Especially after what happened last weekend, now refered to as Black Saturday. Thailand is known as the Land of Smiles. But that is a tourist board slogan that hides the fact that, like the Japanese in the Second World War, an apparently peaceful people hide a vicious streak not far below the surface. Thais do not like showing their feelings but keep their frustration bottled up until, suddenly, it explodes into violence and mayhem, just like a volcano. Sure they might smile at you, but cross them and, especially, make them lose face, and your life could be in danger. Make no mistake, there is a very violent side to the Thais. And those who feel they are not getting a fair share of the pie are fed up and not prepared to take it any more. In Thailand, many feel that way because the have-nots far outweigh the haves. The divide between rich and poor in Thailand is considered by some as the worst in all of South East Asia, and Thaksin Shinawatra woke up and stirred the resentment that many people felt. We could argue what his motive was in doing that, but he did it. Pandora's Box was opened, and the shut-down of large areas of Bangkok is the result.
The people elected Thaksin, overwhelmingly, and he was taken away from them. But the situation has moved far, far beyond the desire to return Thaksin – the last elected leader – to power. The main aim of the Red Shirt movement now is simply to restore democracy to Thailand. That democracy is flawed, of course, with many politicians corrupt and in the job for what they can gain from it rather than to help the people. But the people want their say.
The government has very seriously underestimated the extent of unrest in the country and its ability to deal with it. The attempt last weekend to clear the protesters was quite a wake-up call to them, and the government, police and soldiers were forced into retreat by citizens whose main weapons were nothing more than sticks. These protesters are not, by and large, a wild frenzied mob seeking to destroy anything that stands in their path. A huge percentage of them are women, even grandmothers, who sit peacefully and listen to the speeches (which, hour upon hour, do suggest more than a hint of brainwashing), and they enjoy the musical interludes, and they eat their noodles and drink coffee. And then some go home with many returning the next day, while others that have travelled from remote areas of the country bed down for the night. Sure there were a few ‘dark forces’ or renegades out there in the midst of it, but most of the people involved in rebuffing the police and soldiers are simple people who are angry and determined to have a real voice in how their country is run.

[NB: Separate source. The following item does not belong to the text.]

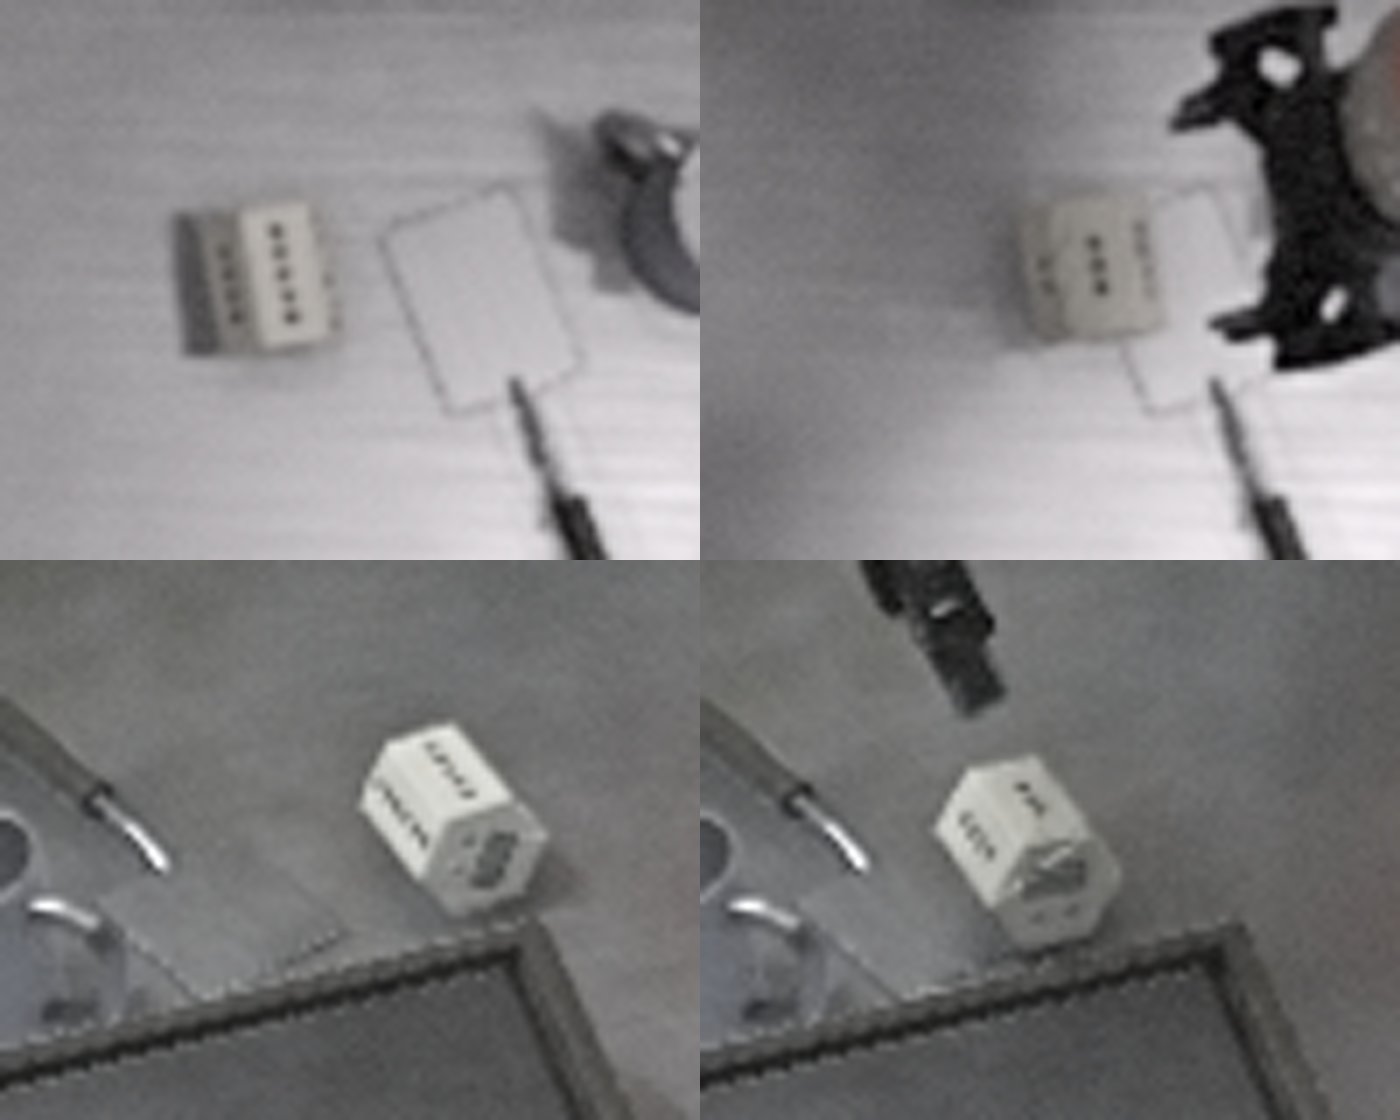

And it is little wonder that the army was beaten with sticks and allowed the protesters to seize their tanks and armoured vehicles and weapons. Why? Because many of those soldiers were probably conscripts, dictated by lot to do two years of army service. And many of those and the full-time soldiers are from the very same regions that the protesters have travelled from and many no doubt sympathise with the cause of the Red Shirts. Same with the police. My own brother-in-law was called down from Kalasin to help control an earlier demonstration, and he brought a red shirt to change into once he was off duty. So what chance did, does, the government have, unless they indulge in a mass shooting. It has happened before in the Land of Smiles, but that now, so far at least, appears to be a step too far for the present government. Once they found there were too many people determined in their cause who would not simply turn and run but instead fight for their beliefs, the government was forced into retreat. It really has been the power of the people in action, perhaps for the first time in the history of this country.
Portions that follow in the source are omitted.